Eine Spezialauswertung der aktuellen Wahlbarometer-Daten hierzu zeigt, das dem nicht so ist. Zwischen den Beteiligungsabsichten von jungen Frauen und jungen Männern gibt es keinen Unterschied. Gut zwei Wochen vor der Wahl wollen rund ein Viertel der unter 30jährigen Frauen und Männer an der anstehenden Wahl teilnehmen. Tendenz steigend – oder anders gesagt: Der Wert bis zum Wahltag kann auch höher sein.

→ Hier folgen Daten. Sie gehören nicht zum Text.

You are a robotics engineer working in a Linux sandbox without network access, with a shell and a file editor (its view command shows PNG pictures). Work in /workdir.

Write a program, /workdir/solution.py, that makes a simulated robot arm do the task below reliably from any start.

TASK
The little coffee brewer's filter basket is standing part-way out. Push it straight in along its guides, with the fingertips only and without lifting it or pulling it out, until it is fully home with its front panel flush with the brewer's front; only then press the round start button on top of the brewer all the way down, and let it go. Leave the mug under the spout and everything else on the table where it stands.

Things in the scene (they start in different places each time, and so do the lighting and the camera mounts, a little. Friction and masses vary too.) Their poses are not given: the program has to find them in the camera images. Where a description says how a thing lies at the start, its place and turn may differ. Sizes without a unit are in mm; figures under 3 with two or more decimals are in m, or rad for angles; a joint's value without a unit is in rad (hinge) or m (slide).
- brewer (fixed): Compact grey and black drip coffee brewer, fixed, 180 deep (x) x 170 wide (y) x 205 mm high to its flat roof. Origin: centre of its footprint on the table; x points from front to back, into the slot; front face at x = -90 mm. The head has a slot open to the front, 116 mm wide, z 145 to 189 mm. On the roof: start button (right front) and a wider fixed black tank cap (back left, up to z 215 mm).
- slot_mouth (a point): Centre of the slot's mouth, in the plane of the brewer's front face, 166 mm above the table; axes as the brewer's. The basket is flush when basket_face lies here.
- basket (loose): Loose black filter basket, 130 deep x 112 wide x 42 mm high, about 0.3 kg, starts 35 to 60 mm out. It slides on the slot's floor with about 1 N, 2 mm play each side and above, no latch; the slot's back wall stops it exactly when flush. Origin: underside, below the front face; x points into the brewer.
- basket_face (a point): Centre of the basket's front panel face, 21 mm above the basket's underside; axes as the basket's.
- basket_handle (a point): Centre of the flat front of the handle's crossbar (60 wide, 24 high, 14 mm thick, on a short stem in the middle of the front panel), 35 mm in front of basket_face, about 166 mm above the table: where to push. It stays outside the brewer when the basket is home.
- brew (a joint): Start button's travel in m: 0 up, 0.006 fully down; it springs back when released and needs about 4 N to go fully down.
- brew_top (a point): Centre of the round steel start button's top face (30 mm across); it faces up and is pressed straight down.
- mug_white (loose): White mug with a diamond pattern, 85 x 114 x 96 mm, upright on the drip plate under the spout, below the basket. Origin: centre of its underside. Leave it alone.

Die Wahlbarometer-Daten widerlegen die Annahme einer dauerhaften und gleichgerichteten, geschlechterspezifischen Diffferenz in den Beteiligungsabsichten. Vielmehr zeigen sie, dass das vorherrschende Thema die Teilnahmebereitschaften der jungen BürgerInnen geschlechtsspezifisch beeinflussen: Wenn über Masseneinanderung diskutiert wird, spricht das mehr die jungen Männer an. Wenn es um den Ausstieg aus der Kernenergie geht, bewegt das die jungen Frauen mehr. Seit keines der Themen mehr dominiert, haben die Beteiligungsbereitschaften unter den jungen BürgerInnen keinen geschlechtsspezifischen Charakter mehr.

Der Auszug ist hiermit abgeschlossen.